How to learn anything
Four years ago, I somehow decided that I want to learn how aircraft take off from water. It seemed fascinating to me how first the forces of water, and then the forces of air enable it to fly off the water. I had a pretty good understanding of the air part from flying gliders and radio-controlled model airplanes and from working together with an Aerospace engineer for two years. But I had no clue about the water part. All I knew was that water is more than 800 times more dense than water.
So I found a company that had designed a bold new electric seaplane and seemed to be struggling a bit. They had built a prototype and flown it from a runway, but there was no video of it taking off from water.
I found the number of the founder on their website and wanted to call him, but kind of forgot about it. Eventually I felt quite sad and depressed for no apparent reason. it was almost the middle of the summer. In a moment of inspiration I asked myself:
“What is the one thing that I'm afraid of that, if I did it, would make the whole day a success?”
It was immediately clear to me that I had to make this phone call. Then I imagined the worst and best possible outcomes of making the call, and it suddenly it was very easy.
There is an important lesson hiding in plain sight here: Whenever an action has a clearly favorable asymmetry of worst and best outcomes, it is worth pursuing.
First, I didn't reach him, but the next day I did. The guy on the phone was super nice, and when I asked him whether I could come for an internship, he simply said yes.
When I arrived, I realized that I had been right. The plane had never taken off from water because of severe flaws in the hull design, and it had somewhat stopped the whole project and thrown the small company into a depression.
So I set out to understand this problem. I received videos of the test, assembled the different camera angles into one frame and synchronized them in time so that I could view the test from multiple angles at the same time.
I watched the same scene probably more than a hundred times, and every time tried to understand better what was happening. For some reason, each time the pilot tried to accelerate, the wing got sucked into the water and the plane started turning.

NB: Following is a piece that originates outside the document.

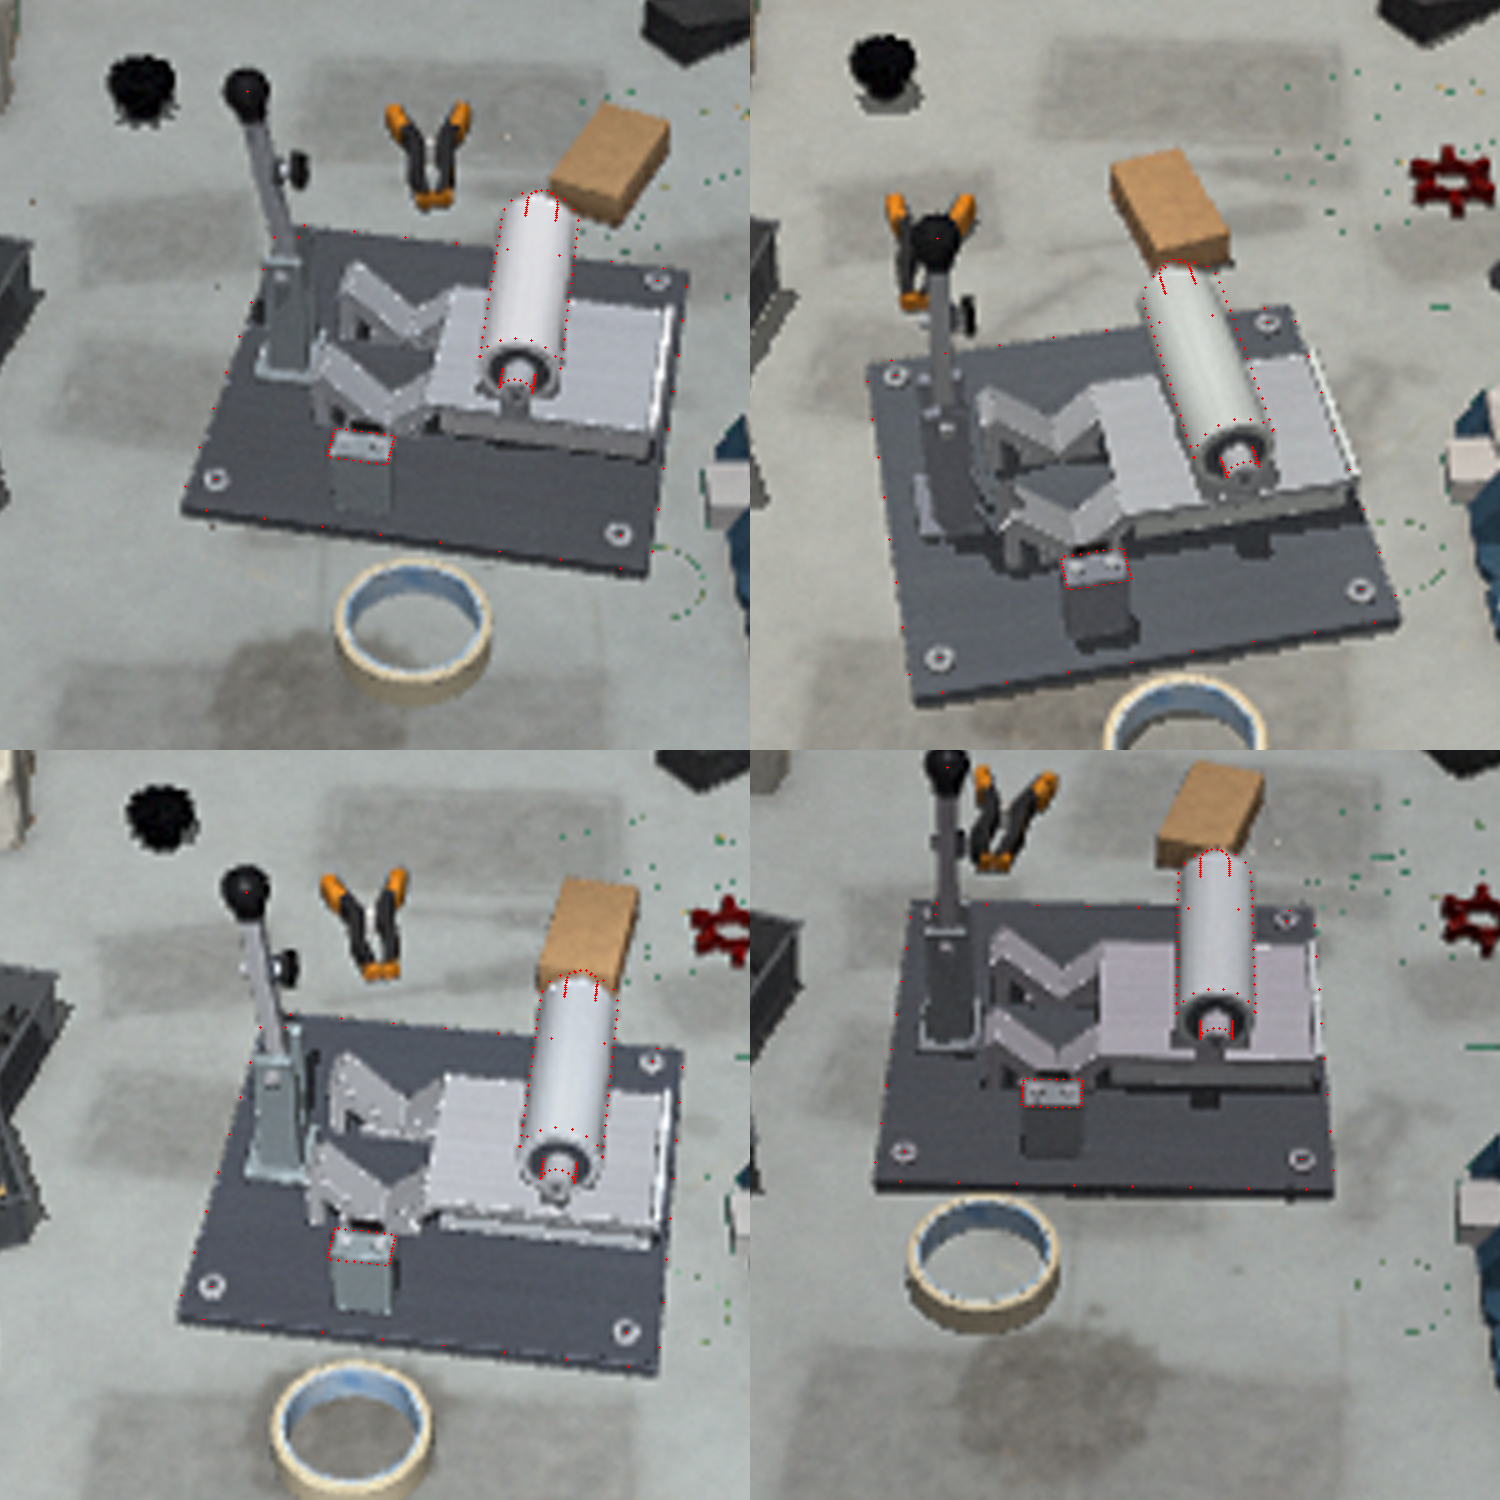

Luckily, they had already built a radio-controlled scale model, which made testing a lot faster and easier. So I started quite quickly testing my first hypotheses about what was happening and how it could be changed.
This way I found a solution that was rejected for practical reasons. It was just not feasible to shift the center of gravity in a safe manner during a takeoff run. So I followed a different path towards a solution, using testing to gauge how much I was getting closer to it.
Some ideas seemed very logical at first, like that of creating a hull shape that would “trap” the water under the hull, thus creating lift. Reality showed that the water rather escaped forwards, thus creating more drag than lift.
So my idea of wanting to “force” the water to do what I want got replaced by the idea of trying to imagine what the water would do and then harnessing that movement.
This proved to be a much better mental model, which was exemplified by the model accelerating to a higher velocity under the same amount of thrust. Eventually we had reduced the drag enough for the model to lift all the way out of the water and to start planing, allowing it to accelerate even further.
After this solution was found, we started a new development program for a larger seaplane, which we also tested with a radio-controlled scale model.
I refined my understanding a lot doing more tests and reading into the theory of hydrodynamics and hull design. By now, the company has grown from two to twenty-five employees, and I am still in charge of the hull design.
As the stakes have grown, reading into specific risks related to hull design and how to mitigate them has become more important. I also used CFD simulations to verify improvements that we observed in the model scale. Our latest hull design has a substantially lower drag and spray than conventional hulls, which is quite a success.
In retrospect the recipe seems rather simple:
1. Find a problem that excites you and is really painful for someone else
2. Learn by observation and forming a mental model
3. Test hypotheses and possible solutions – don't be attached to the outcome, only to learning
4. Don't stop. Continue improving and learning more. Learning takes time.